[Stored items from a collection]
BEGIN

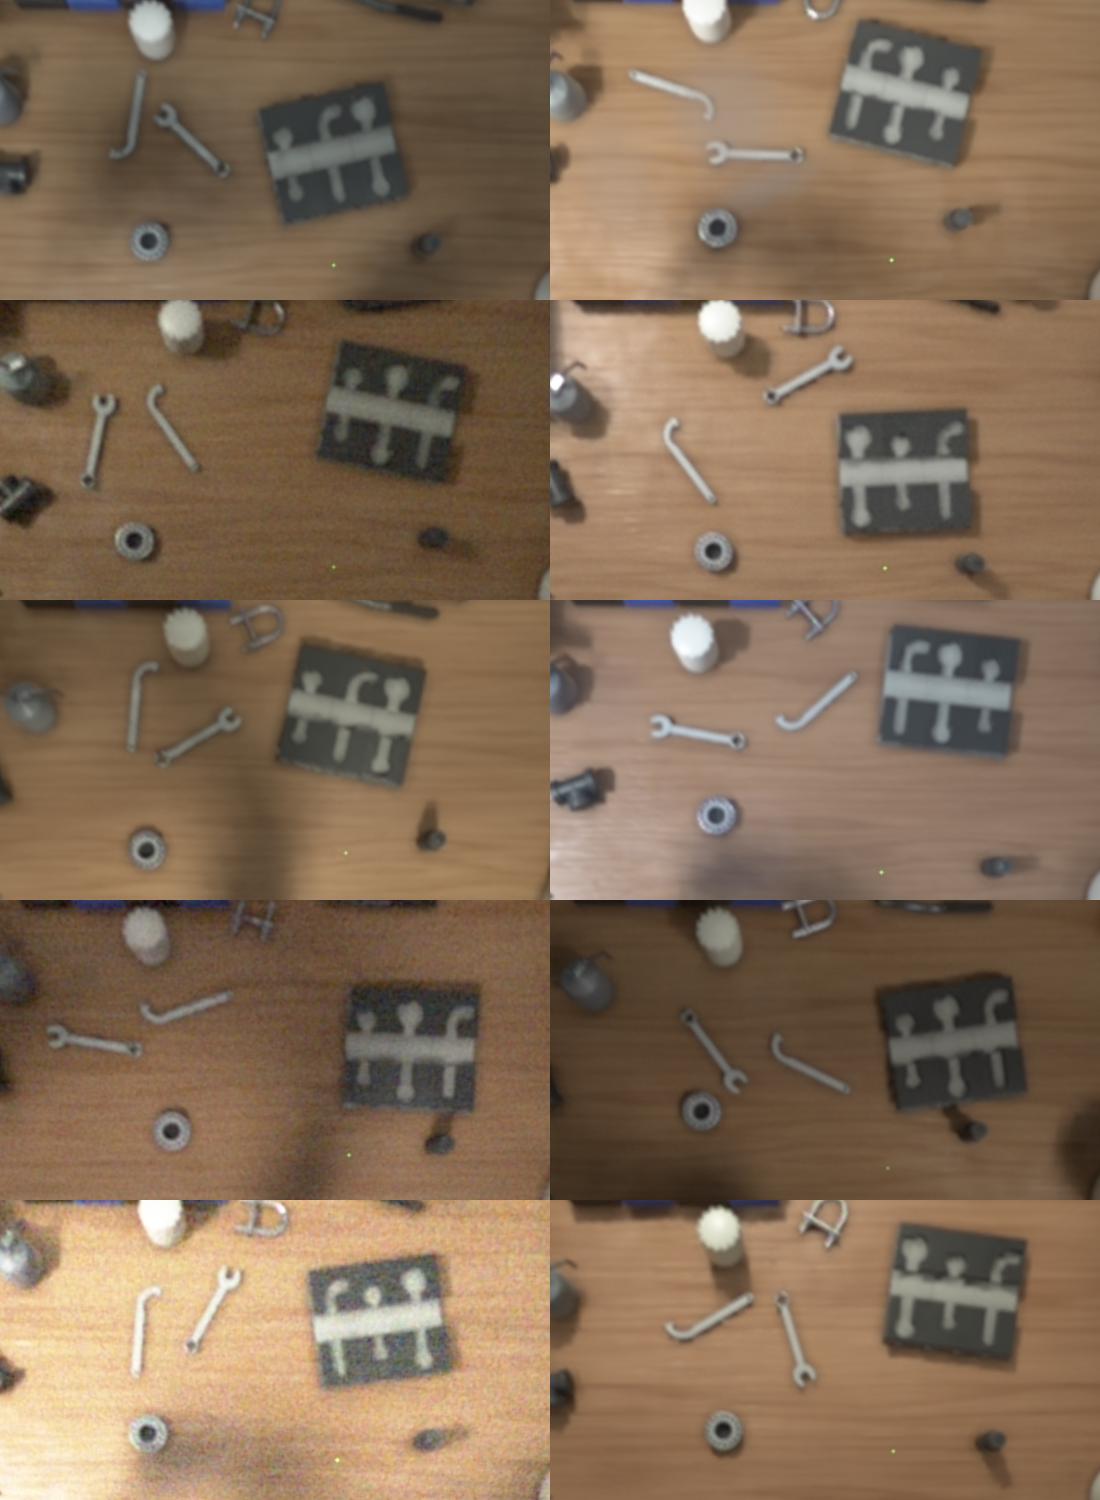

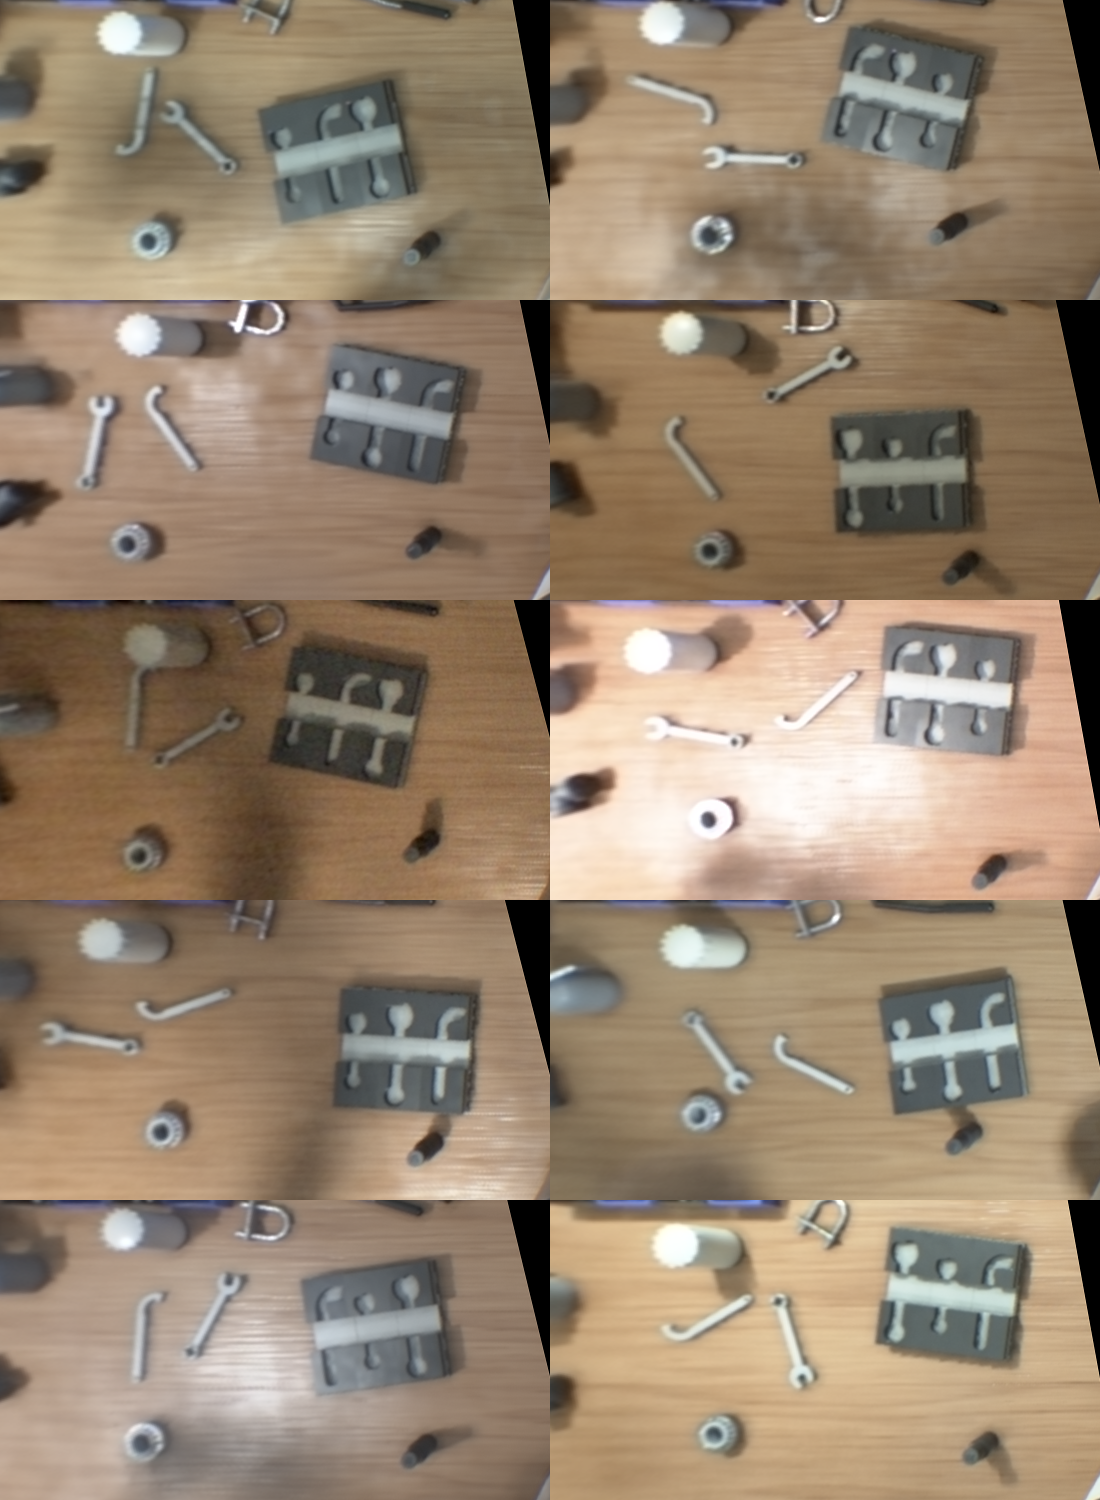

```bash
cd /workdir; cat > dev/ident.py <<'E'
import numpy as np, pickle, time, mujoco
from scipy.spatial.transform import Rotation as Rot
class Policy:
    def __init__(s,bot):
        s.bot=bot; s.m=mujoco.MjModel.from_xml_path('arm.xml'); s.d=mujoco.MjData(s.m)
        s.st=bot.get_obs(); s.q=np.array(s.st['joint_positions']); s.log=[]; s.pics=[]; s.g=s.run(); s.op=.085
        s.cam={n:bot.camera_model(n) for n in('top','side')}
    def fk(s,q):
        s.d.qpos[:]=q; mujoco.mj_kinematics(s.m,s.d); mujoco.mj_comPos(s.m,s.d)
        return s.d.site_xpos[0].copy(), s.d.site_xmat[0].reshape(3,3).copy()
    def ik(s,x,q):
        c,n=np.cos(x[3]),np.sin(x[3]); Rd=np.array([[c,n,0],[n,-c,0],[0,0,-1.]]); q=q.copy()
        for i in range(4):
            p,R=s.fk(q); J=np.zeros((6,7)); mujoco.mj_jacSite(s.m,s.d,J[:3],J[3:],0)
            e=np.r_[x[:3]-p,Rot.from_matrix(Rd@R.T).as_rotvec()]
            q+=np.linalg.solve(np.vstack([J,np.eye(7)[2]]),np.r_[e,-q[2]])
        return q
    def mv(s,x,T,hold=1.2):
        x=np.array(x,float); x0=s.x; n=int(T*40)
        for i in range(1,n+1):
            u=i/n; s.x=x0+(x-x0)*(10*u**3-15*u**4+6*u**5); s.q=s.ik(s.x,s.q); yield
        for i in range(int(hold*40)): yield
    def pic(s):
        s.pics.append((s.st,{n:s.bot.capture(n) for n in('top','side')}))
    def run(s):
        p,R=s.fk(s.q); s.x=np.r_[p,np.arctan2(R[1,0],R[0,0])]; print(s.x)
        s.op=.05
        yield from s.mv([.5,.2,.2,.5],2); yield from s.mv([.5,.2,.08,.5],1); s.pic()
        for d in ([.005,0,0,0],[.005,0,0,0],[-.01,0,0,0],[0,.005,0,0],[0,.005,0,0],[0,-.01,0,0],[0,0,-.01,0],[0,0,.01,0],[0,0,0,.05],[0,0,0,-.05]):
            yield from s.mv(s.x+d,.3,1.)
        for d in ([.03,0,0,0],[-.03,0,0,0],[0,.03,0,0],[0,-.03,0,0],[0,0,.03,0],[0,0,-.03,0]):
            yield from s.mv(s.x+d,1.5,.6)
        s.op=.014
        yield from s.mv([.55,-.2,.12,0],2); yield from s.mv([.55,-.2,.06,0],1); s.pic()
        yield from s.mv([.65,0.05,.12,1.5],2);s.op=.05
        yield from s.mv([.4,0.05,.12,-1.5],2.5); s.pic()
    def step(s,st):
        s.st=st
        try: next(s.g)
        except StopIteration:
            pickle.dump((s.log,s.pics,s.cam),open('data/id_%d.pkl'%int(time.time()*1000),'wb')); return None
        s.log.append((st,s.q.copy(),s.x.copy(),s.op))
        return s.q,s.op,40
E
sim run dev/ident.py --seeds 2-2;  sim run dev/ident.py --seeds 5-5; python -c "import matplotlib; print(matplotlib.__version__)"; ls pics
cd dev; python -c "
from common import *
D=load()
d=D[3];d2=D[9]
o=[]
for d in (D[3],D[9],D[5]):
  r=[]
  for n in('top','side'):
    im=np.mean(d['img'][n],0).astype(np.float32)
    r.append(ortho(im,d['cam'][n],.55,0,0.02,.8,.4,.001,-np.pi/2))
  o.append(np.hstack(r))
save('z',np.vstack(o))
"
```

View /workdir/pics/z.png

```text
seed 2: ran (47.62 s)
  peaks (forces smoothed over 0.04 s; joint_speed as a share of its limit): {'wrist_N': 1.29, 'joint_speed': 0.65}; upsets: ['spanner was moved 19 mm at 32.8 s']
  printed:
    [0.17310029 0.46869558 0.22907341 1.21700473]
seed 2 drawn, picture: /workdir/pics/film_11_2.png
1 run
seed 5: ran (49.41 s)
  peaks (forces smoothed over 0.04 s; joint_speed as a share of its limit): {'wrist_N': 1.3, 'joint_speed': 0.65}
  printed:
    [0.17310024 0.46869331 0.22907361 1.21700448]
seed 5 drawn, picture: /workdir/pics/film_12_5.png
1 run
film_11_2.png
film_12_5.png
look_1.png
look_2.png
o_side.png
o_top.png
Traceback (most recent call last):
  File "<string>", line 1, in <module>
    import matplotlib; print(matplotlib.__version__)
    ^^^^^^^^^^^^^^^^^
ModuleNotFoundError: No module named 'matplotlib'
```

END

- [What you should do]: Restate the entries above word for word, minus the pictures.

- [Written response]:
```bash
cd /workdir; cat > dev/ident.py <<'E'
import numpy as np, pickle, time, mujoco
from scipy.spatial.transform import Rotation as Rot
class Policy:
    def __init__(s,bot):
        s.bot=bot; s.m=mujoco.MjModel.from_xml_path('arm.xml'); s.d=mujoco.MjData(s.m)
        s.st=bot.get_obs(); s.q=np.array(s.st['joint_positions']); s.log=[]; s.pics=[]; s.g=s.run(); s.op=.085
        s.cam={n:bot.camera_model(n) for n in('top','side')}
    def fk(s,q):
        s.d.qpos[:]=q; mujoco.mj_kinematics(s.m,s.d); mujoco.mj_comPos(s.m,s.d)
        return s.d.site_xpos[0].copy(), s.d.site_xmat[0].reshape(3,3).copy()
    def ik(s,x,q):
        c,n=np.cos(x[3]),np.sin(x[3]); Rd=np.array([[c,n,0],[n,-c,0],[0,0,-1.]]); q=q.copy()
        for i in range(4):
            p,R=s.fk(q); J=np.zeros((6,7)); mujoco.mj_jacSite(s.m,s.d,J[:3],J[3:],0)
            e=np.r_[x[:3]-p,Rot.from_matrix(Rd@R.T).as_rotvec()]
            q+=np.linalg.solve(np.vstack([J,np.eye(7)[2]]),np.r_[e,-q[2]])
        return q
    def mv(s,x,T,hold=1.2):
        x=np.array(x,float); x0=s.x; n=int(T*40)
        for i in range(1,n+1):
            u=i/n; s.x=x0+(x-x0)*(10*u**3-15*u**4+6*u**5); s.q=s.ik(s.x,s.q); yield
        for i in range(int(hold*40)): yield
    def pic(s):
        s.pics.append((s.st,{n:s.bot.capture(n) for n in('top','side')}))
    def run(s):
        p,R=s.fk(s.q); s.x=np.r_[p,np.arctan2(R[1,0],R[0,0])]; print(s.x)
        s.op=.05
        yield from s.mv([.5,.2,.2,.5],2); yield from s.mv([.5,.2,.08,.5],1); s.pic()
        for d in ([.005,0,0,0],[.005,0,0,0],[-.01,0,0,0],[0,.005,0,0],[0,.005,0,0],[0,-.01,0,0],[0,0,-.01,0],[0,0,.01,0],[0,0,0,.05],[0,0,0,-.05]):
            yield from s.mv(s.x+d,.3,1.)
        for d in ([.03,0,0,0],[-.03,0,0,0],[0,.03,0,0],[0,-.03,0,0],[0,0,.03,0],[0,0,-.03,0]):
            yield from s.mv(s.x+d,1.5,.6)
        s.op=.014
        yield from s.mv([.55,-.2,.12,0],2); yield from s.mv([.55,-.2,.06,0],1); s.pic()
        yield from s.mv([.65,0.05,.12,1.5],2);s.op=.05
        yield from s.mv([.4,0.05,.12,-1.5],2.5); s.pic()
    def step(s,st):
        s.st=st
        try: next(s.g)
        except StopIteration:
            pickle.dump((s.log,s.pics,s.cam),open('data/id_%d.pkl'%int(time.time()*1000),'wb')); return None
        s.log.append((st,s.q.copy(),s.x.copy(),s.op))
        return s.q,s.op,40
E
sim run dev/ident.py --seeds 2-2;  sim run dev/ident.py --seeds 5-5; python -c "import matplotlib; print(matplotlib.__version__)"; ls pics
cd dev; python -c "
from common import *
D=load()
d=D[3];d2=D[9]
o=[]
for d in (D[3],D[9],D[5]):
  r=[]
  for n in('top','side'):
    im=np.mean(d['img'][n],0).astype(np.float32)
    r.append(ortho(im,d['cam'][n],.55,0,0.02,.8,.4,.001,-np.pi/2))
  o.append(np.hstack(r))
save('z',np.vstack(o))
"
```

View /workdir/pics/z.png

```text
seed 2: ran (47.62 s)
  peaks (forces smoothed over 0.04 s; joint_speed as a share of its limit): {'wrist_N': 1.29, 'joint_speed': 0.65}; upsets: ['spanner was moved 19 mm at 32.8 s']
  printed:
    [0.17310029 0.46869558 0.22907341 1.21700473]
seed 2 drawn, picture: /workdir/pics/film_11_2.png
1 run
seed 5: ran (49.41 s)
  peaks (forces smoothed over 0.04 s; joint_speed as a share of its limit): {'wrist_N': 1.3, 'joint_speed': 0.65}
  printed:
    [0.17310024 0.46869331 0.22907361 1.21700448]
seed 5 drawn, picture: /workdir/pics/film_12_5.png
1 run
film_11_2.png
film_12_5.png
look_1.png
look_2.png
o_side.png
o_top.png
Traceback (most recent call last):
  File "<string>", line 1, in <module>
    import matplotlib; print(matplotlib.__version__)
    ^^^^^^^^^^^^^^^^^
ModuleNotFoundError: No module named 'matplotlib'
```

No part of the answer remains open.